Интриги этого времени слишком откровенны и бессовестны, особенно если дело касается политики. Так, г-н Сарранти, приехавший в Париж для организации переворота в пользу сына Бонапарта, попадает под суд не за бонапартизм, а за убийство и ограбление, совершенные другим человеком («Сальватор»), Сарранти открыто говорит на процессе о своих политических взглядах, но судьи его не слышат и в протоколы его речь не заносится. Сарранти, человек чести, предпочитает идти на казнь, нежели просить помилования: невиновного нельзя
Аналогично меняются со временем и фавориты королей. Если мы сравним хотя бы миньонов Генриха III («Графиня де Монсоро») и семейство Дюбарри («Жозеф Бальзамо»), то различие сразу бросится в глаза.
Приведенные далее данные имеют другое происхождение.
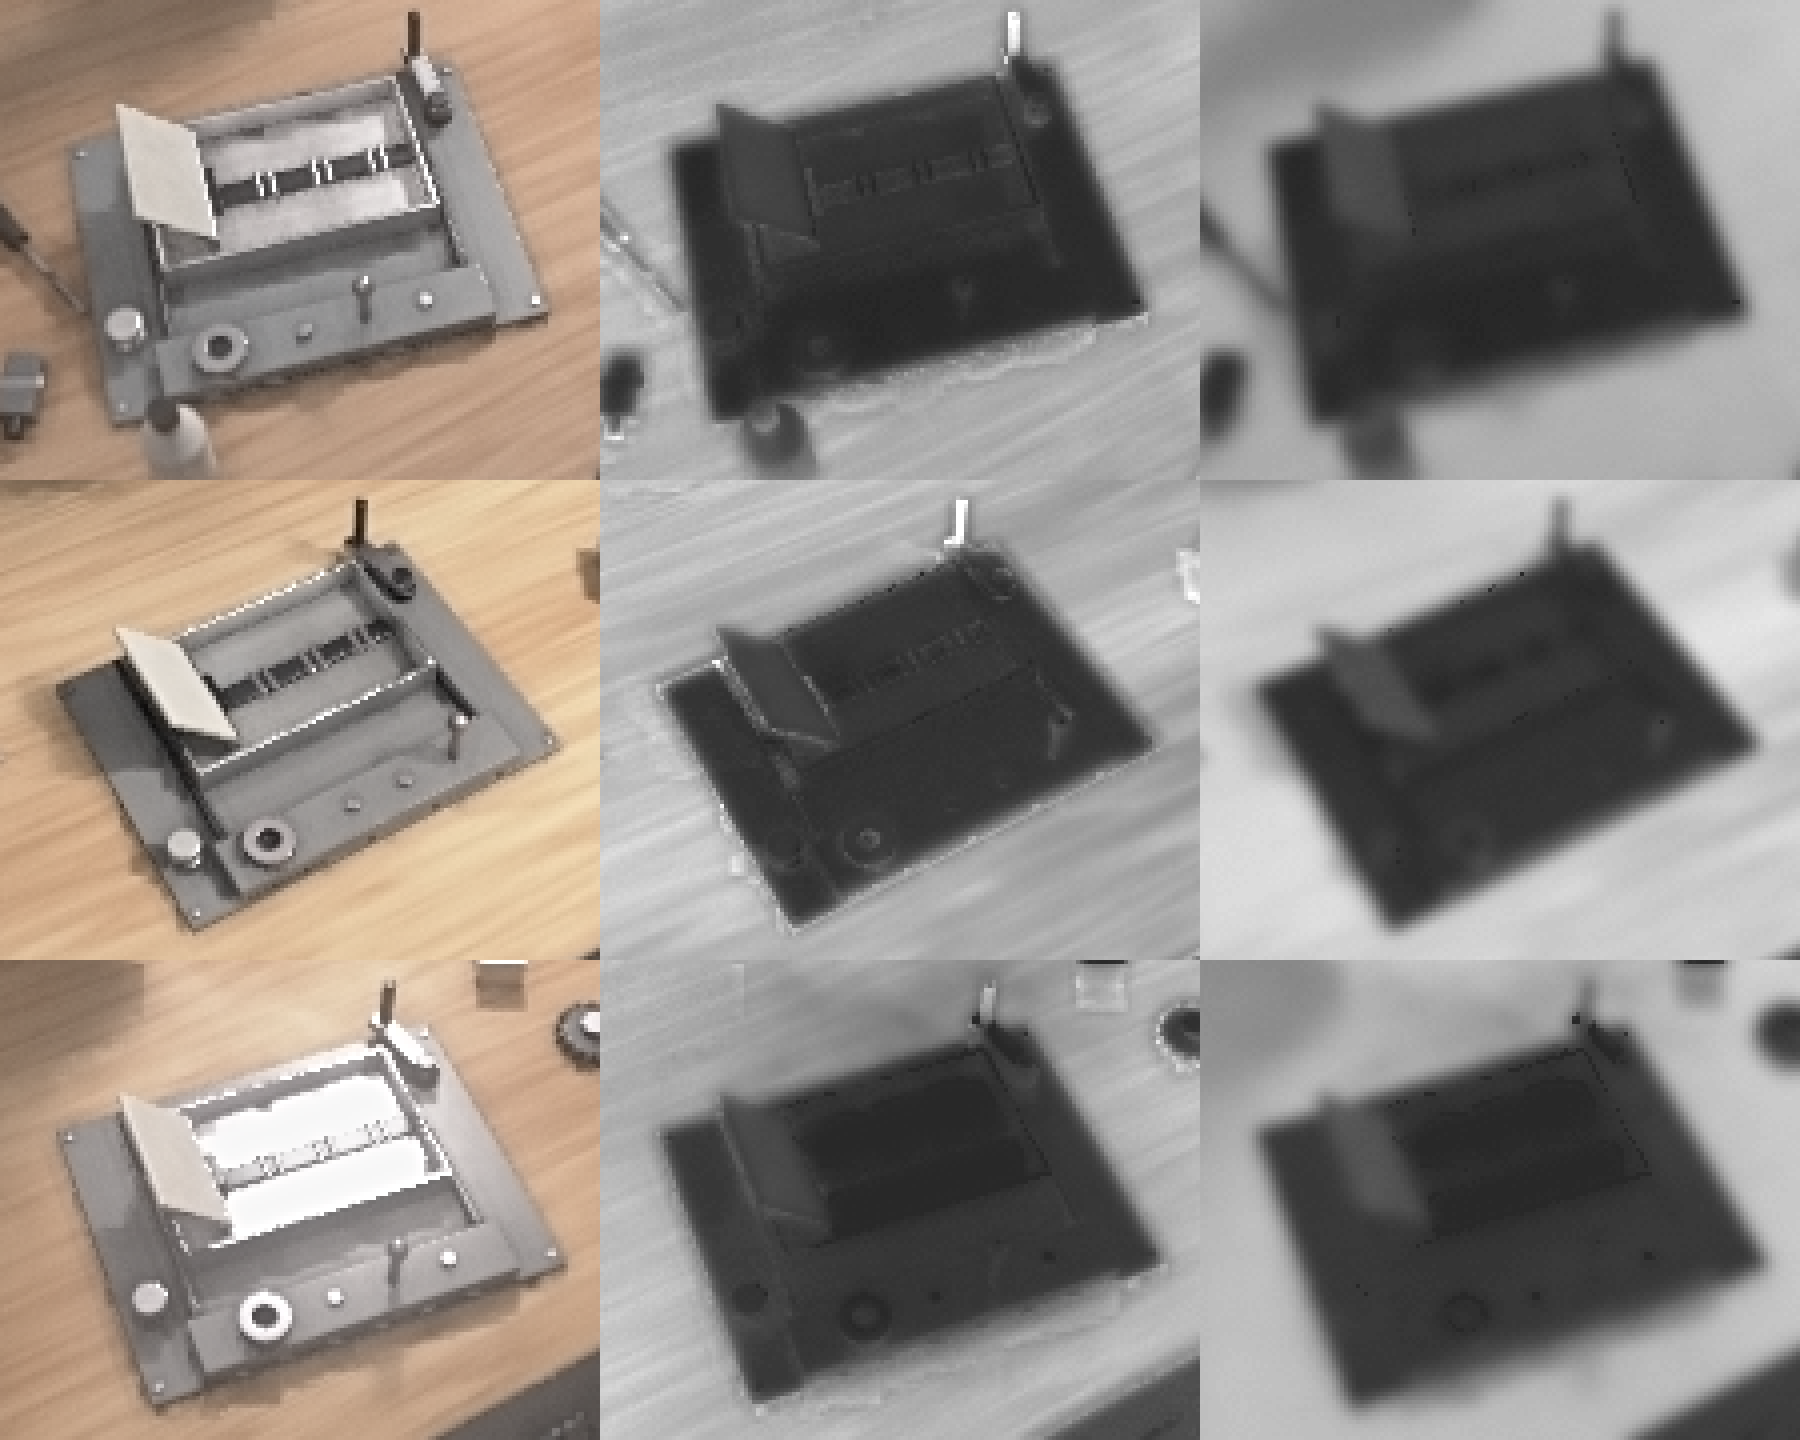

Во-первых, миньоны Генриха III: Келюс, Шомберг, Можирон, д’Эпернон, Сен-Мегрен — дворяне далеко не в первом поколении. Несмотря на явную изнеженность и женственность, свойственную их, судя по всему, особой сексуальной ориентации, соответствующей вкусам короля, они остаются воинами-дворянами, видящими свой долг в защите чести короны. Пропаганда Католической лиги, всеми средствами поносившей последнего Валуа, сделала из миньонов чудовищ. Во время восстания в Париже (этот период у Дюма уже не описан) толпа осквернила их могилы. Но Дюма не видит причин для предвзятости и показывает нам этих молодых людей во всем многообразии их характеров: они заносчивы и устраивают Бюсси засаду, нападая вчетвером на одного (за что получают по заслугам), но они всегда стоят на защите короля, которого любят и как человека, и как олицетворение принципа власти, и в конце концов погибают, защищая этот принцип.
Дюбарри уже не дворяне. Графиня Дюбарри получила титул лишь благодаря расположению Людовика XV, при дворе которого царит наглое бесстыдство, каждый заботится лишь о себе и удовлетворяет свои растущие запросы. Брат графини Дюбарри готов нанести оскорбление дофине, а сама графиня стремится влиять на привязанного к ней короля так, чтобы все, что он делает, приносило пользу только ей и ее семейству. Франция для нее ничего не значит. Не желающий и не умеющий уже обходиться без нее Людовик XV готов, потакая любовнице, поступиться государственными интересами.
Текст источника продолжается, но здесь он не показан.